Won't it be Cu2+ + SO4-2 + Fe = Fe3+ + Cu ?
The answer key say
3Cu2+ + 3SO4-2 + 2Fe = 2Fe3+ + 3SO4-2 + 3Cu
Where did they get the sulfate for the product from? Didn't the words equation say "iron(iii)+ copper."? Thanks
Your first statement(the words equation) is not correct because there is no sulfate on the product side. It should be
Copper(ii)sulfate + iron = iron(iii) sulfate + copper.
The world equation didn't have any sulfate on the product side :(. I'm guessing such formula can't be right since how can there be sulfate on one side and there none on the other.
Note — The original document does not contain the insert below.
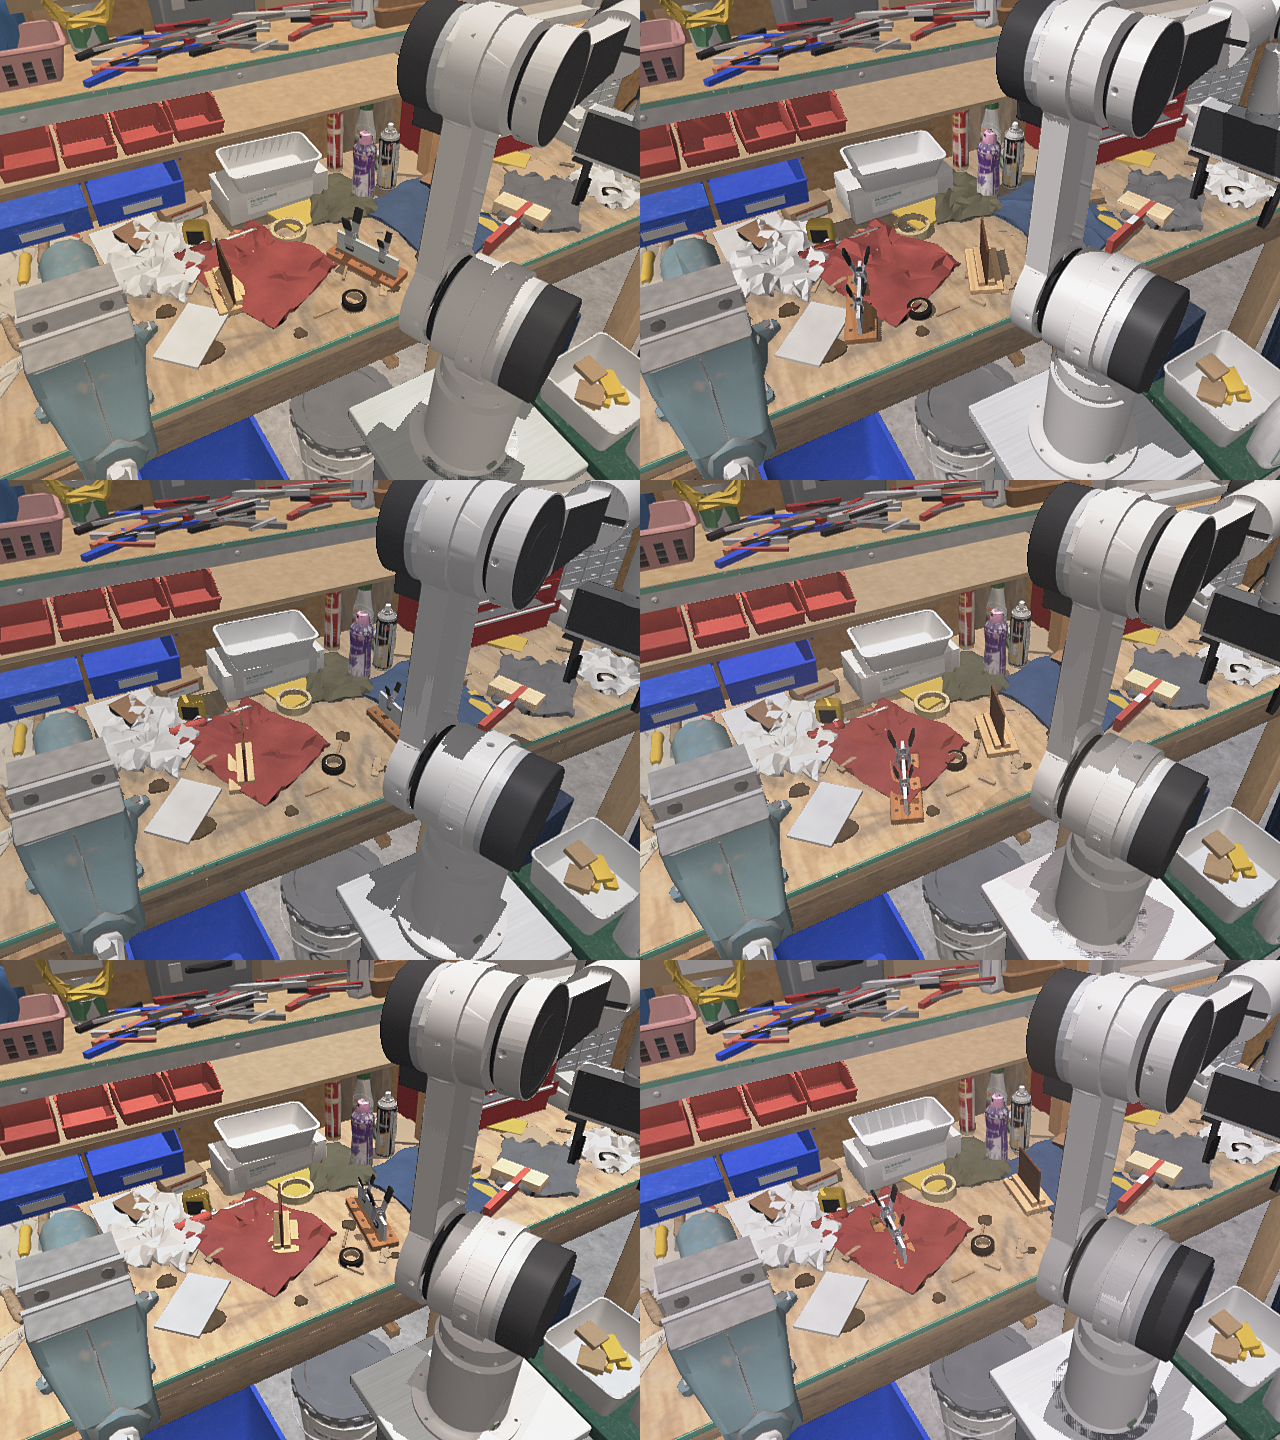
So the words equation is wrong right? Thanks
Yes the word equation is wrong. Just an omission in the text.
To write a balanced total ionic equation, we first need to understand the chemical formula of each compound involved and the charges of the ions present.
In this case, the chemical formula for copper(II) sulfate is CuSO4, which indicates that the Cu2+ ion is combined with the SO42- ion. The given equation: "Copper(II) sulfate + iron = iron(III) + copper" is not balanced and does not provide sufficient information to write the total ionic equation.
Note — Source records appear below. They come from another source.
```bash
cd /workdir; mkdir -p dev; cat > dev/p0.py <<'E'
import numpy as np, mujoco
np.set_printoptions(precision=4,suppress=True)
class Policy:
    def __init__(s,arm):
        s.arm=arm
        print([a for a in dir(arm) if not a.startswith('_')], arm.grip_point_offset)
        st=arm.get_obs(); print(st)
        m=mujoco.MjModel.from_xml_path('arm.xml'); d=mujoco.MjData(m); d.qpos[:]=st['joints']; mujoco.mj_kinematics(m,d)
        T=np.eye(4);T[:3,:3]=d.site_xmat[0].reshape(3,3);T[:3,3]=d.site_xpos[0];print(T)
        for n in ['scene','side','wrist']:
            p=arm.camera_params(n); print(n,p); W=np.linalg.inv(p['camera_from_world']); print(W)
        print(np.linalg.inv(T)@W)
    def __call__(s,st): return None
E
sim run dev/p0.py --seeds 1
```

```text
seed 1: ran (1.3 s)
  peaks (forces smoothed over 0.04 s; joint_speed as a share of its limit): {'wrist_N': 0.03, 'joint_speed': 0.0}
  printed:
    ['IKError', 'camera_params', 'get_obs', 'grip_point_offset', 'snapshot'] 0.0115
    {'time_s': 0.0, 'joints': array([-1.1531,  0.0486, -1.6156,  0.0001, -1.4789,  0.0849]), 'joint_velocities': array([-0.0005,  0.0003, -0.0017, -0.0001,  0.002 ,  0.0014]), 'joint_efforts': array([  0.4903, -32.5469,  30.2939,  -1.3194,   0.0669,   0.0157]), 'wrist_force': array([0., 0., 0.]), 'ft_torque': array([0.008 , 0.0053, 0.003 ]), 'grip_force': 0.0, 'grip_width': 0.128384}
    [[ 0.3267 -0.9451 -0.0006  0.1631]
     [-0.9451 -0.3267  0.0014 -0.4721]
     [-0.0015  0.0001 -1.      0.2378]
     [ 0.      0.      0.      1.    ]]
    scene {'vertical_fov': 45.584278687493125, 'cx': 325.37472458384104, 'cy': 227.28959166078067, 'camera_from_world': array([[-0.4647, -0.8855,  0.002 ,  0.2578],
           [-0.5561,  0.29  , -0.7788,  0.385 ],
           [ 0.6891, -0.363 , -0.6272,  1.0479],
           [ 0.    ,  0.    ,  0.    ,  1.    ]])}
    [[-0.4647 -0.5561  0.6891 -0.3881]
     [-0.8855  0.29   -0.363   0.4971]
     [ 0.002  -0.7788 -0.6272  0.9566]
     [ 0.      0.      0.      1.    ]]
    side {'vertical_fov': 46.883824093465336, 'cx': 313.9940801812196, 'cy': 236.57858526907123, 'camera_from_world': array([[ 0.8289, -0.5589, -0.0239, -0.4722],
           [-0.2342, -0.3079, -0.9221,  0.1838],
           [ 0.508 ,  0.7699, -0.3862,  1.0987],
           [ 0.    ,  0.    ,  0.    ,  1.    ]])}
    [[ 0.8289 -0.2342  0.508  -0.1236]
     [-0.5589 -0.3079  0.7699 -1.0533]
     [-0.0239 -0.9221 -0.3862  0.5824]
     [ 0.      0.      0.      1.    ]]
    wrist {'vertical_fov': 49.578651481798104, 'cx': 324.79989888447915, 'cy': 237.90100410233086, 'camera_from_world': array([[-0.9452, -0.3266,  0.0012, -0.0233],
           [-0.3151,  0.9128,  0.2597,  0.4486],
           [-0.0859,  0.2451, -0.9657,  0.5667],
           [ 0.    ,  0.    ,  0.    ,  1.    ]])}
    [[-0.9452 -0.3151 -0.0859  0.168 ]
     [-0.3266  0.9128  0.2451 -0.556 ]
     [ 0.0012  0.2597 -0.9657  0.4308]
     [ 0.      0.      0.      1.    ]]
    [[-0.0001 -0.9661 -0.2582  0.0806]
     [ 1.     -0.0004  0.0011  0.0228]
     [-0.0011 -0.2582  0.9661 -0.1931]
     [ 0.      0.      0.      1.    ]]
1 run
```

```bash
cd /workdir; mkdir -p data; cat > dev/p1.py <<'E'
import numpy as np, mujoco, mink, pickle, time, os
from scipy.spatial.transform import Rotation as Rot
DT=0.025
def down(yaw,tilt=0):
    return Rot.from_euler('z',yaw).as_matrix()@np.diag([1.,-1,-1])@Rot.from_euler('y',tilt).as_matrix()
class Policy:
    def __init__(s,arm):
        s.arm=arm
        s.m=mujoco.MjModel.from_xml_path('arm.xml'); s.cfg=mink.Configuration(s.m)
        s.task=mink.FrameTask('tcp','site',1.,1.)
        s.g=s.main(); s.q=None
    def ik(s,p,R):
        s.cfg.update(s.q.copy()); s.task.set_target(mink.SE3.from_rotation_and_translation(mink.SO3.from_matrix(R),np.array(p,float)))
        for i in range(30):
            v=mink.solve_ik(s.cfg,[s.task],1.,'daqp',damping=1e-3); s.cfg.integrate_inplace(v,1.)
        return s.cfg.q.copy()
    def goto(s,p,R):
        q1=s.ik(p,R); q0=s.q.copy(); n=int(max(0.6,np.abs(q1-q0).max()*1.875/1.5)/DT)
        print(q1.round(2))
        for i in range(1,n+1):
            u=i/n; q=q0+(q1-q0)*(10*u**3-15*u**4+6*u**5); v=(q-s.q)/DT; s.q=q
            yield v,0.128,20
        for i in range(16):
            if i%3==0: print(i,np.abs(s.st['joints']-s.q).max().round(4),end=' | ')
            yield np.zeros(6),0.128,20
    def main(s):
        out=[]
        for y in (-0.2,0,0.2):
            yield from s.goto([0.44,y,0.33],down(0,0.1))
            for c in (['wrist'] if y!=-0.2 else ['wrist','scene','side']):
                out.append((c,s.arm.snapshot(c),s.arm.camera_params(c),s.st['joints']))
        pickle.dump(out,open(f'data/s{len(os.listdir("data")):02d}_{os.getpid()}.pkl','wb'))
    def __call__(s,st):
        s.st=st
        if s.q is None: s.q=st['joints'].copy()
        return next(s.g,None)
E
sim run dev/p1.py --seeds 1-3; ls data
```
To properly balance the equation, we need to ensure that the number of atoms of each element and the net charge is the same on both sides. Here's how to do it:
1. Start by balancing the metal atoms.
Cu2+ + Fe = Fe3+ + Cu
2. Next, balance the non-metal atoms.
Cu2+ + Fe + 4O = Fe3+ + Cu + 4O
3. Finally, balance the charges by adjusting the number of ions.
3Cu2+ + 3(Fe2+) + 12O2- = 2(Fe3+) + 3Cu2+ + 12O2-
Since the Cu2+ and SO42- ions appear on both the reactant and product sides and do not undergo any changes, they can be considered as spectator ions and can be canceled out.
Thus, the balanced total ionic equation is:
3Fe2+ + 4O2- = 2Fe3+ + 2Fe2+ + 4O2-
Note that the charges and the number of atoms on both sides of the equation are balanced.